NYRB summary: "Singapore, 1939: life on the eve of World War II just isn't what it used to be for Walter Blackett, head of British Singapore's oldest and most powerful firm. No matter how forcefully the police break one strike, the natives go on strike somewhere else. His daughter keeps entangling herself with the most unsuitable beaus, while her intended match, the son of Blackett's partner, is an idealistic sympathizer with the League of Nations and a vegetarian. Business may be booming—what with the war in Europe, the Allies are desperate for rubber and helpless to resist Blackett's price-fixing and market manipulation—but something is wrong. No one suspects that the world of the British Empire, of fixed boundaries between classes and nations, is about to come to a terrible end.

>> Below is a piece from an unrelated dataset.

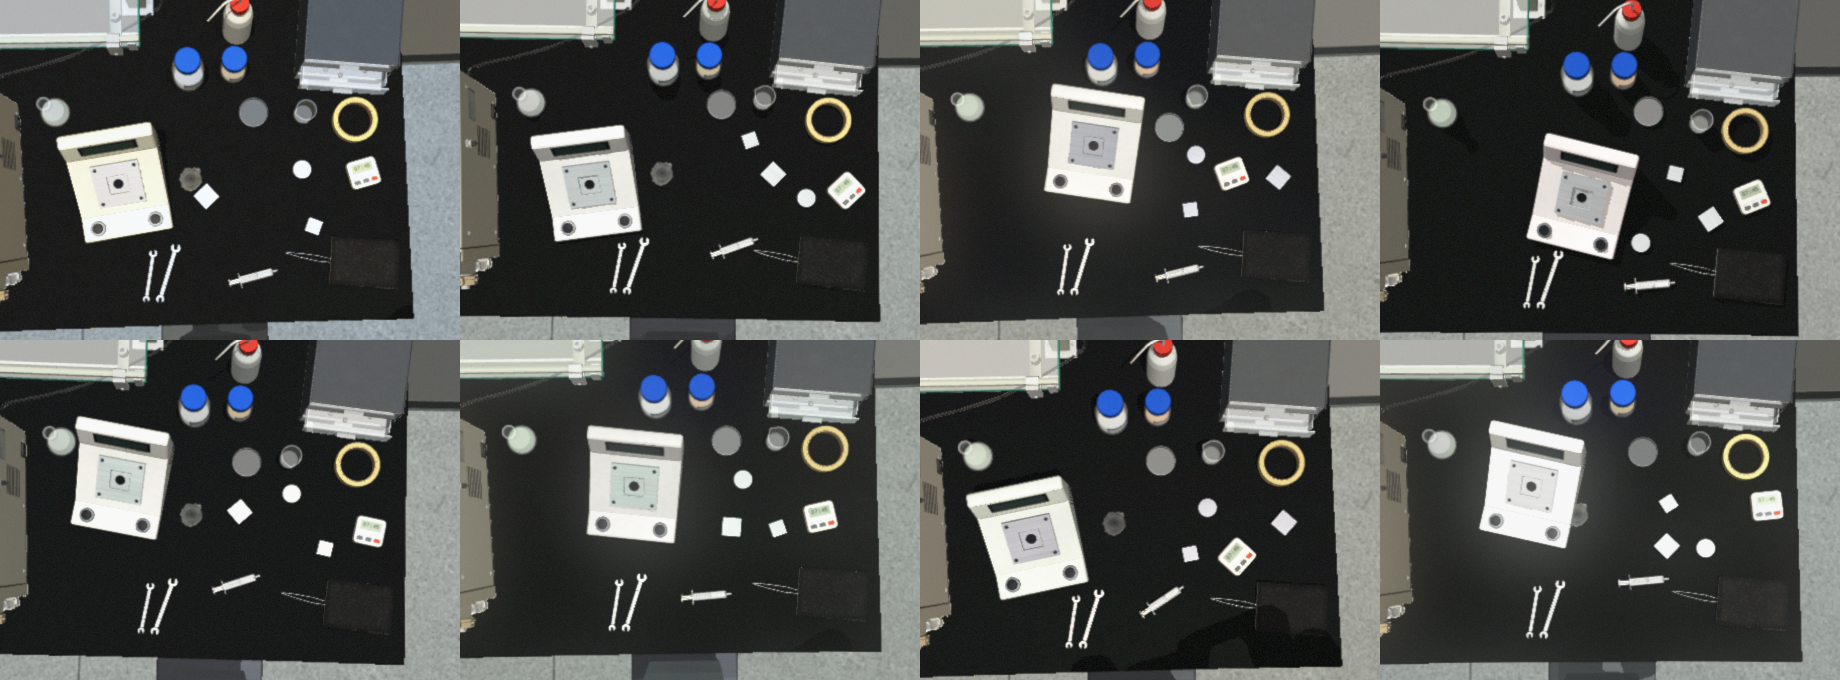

A love story and a war story, a tragicomic tale of a city under siege and a dying way of life, The Singapore Grip completes the “Empire Trilogy” that began with Troubles and the Booker prize-winning Siege of Krishnapur."



***

The Turnaround by George Pelecanos.
The WAPO journalist takes his crime fiction to a new level in this trip back to DC in 1972 and the echoes into the present. His web site. http://www.hachettebookgroup.com/features/georgepelecanos/turnaround/


***

Little Big Man (Panther) by Thomas Berger. You've seen the movie, now read the book. It's even better.


***


McAuslan in the Rough by George MacDonald Fraser.
The author of the Flashman series also wrote a fictionalized version of his days in the postwar army.